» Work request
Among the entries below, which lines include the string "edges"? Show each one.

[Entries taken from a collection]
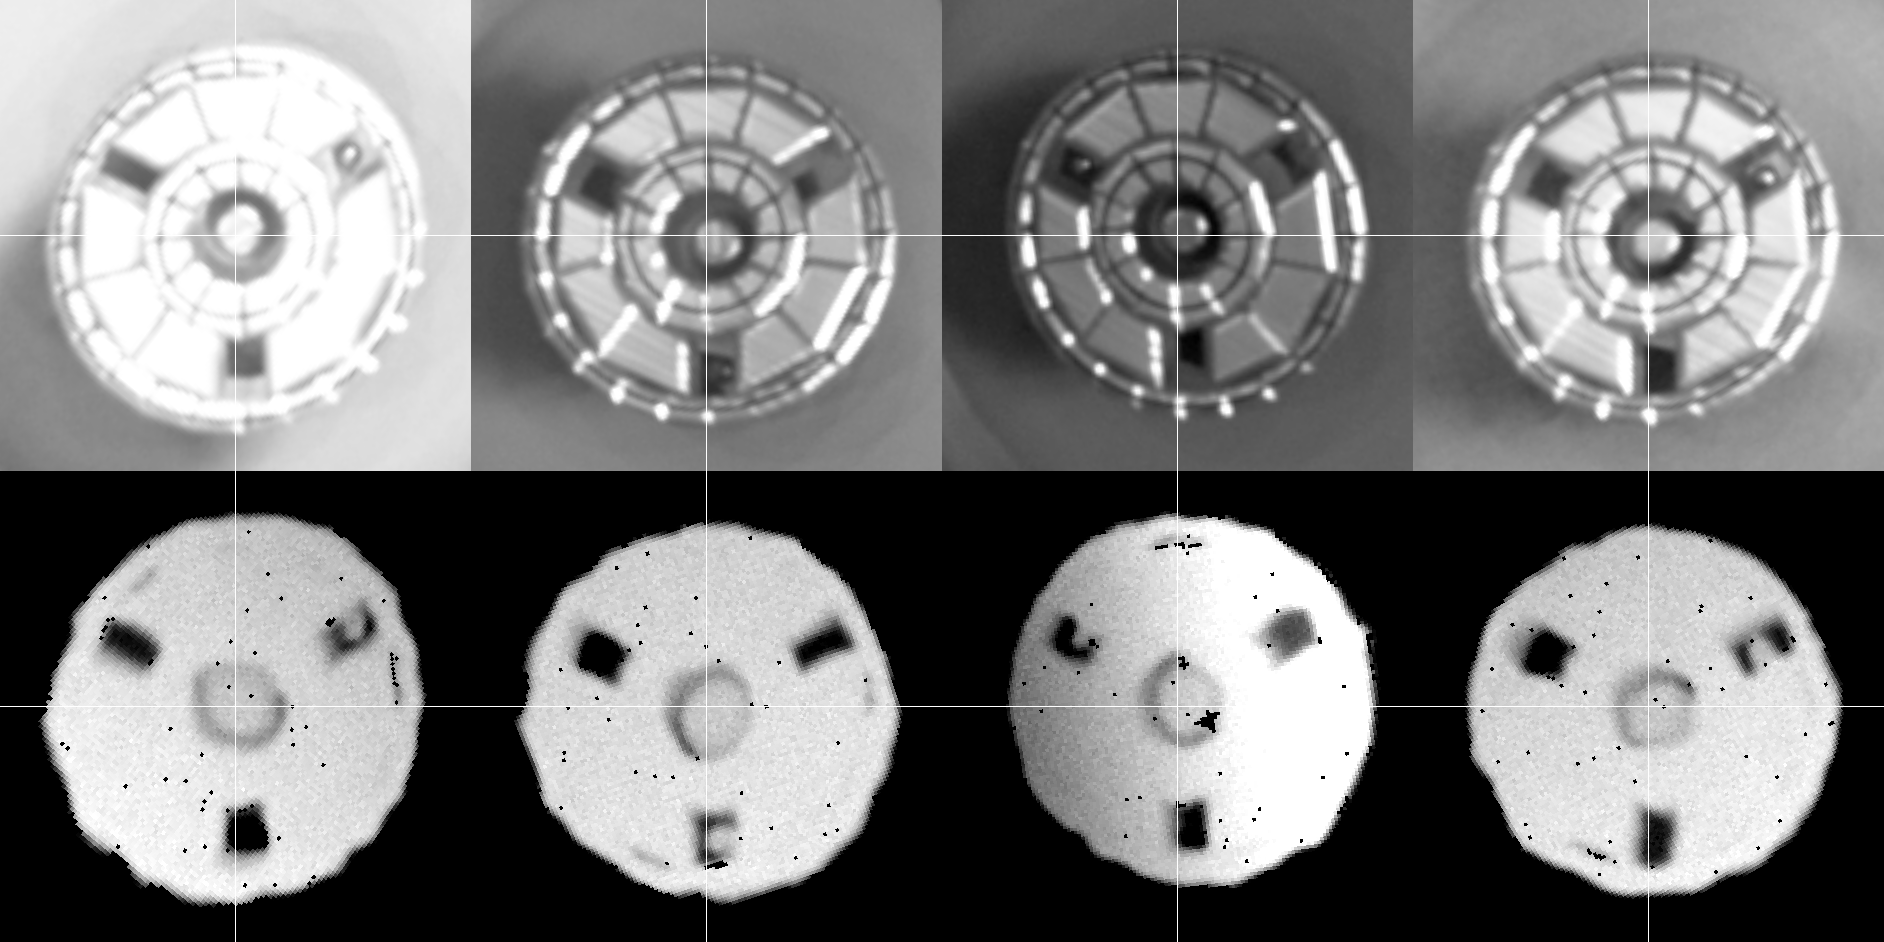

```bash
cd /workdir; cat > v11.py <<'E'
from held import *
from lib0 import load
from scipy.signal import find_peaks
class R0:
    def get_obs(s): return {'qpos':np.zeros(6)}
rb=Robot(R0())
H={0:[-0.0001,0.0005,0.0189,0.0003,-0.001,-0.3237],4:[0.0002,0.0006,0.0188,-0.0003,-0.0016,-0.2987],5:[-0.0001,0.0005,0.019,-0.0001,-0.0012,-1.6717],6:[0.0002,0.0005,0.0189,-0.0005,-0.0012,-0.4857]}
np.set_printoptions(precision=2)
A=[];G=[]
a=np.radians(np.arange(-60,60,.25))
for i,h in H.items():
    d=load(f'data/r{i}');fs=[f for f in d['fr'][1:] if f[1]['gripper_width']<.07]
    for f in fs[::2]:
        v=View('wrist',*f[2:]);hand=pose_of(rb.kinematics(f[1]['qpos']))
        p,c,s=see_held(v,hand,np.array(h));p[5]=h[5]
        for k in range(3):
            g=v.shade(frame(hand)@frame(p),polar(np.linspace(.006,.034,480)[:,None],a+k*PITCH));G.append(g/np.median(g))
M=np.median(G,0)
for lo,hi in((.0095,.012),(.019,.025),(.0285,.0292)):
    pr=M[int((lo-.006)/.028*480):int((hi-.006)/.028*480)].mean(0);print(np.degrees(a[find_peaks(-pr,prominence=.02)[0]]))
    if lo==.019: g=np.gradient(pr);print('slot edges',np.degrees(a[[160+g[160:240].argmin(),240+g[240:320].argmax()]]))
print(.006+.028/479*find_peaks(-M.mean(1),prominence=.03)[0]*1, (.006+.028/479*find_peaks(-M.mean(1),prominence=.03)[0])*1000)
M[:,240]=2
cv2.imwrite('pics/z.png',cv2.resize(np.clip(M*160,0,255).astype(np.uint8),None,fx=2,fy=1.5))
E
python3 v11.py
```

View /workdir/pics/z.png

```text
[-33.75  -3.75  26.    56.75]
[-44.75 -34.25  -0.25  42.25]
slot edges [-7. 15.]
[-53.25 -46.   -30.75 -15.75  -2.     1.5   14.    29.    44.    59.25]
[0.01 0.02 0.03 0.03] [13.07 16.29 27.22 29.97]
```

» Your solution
    if lo==.019: g=np.gradient(pr);print('slot edges',np.degrees(a[[160+g[160:240].argmin(),240+g[240:320].argmax()]]))
slot edges [-7. 15.]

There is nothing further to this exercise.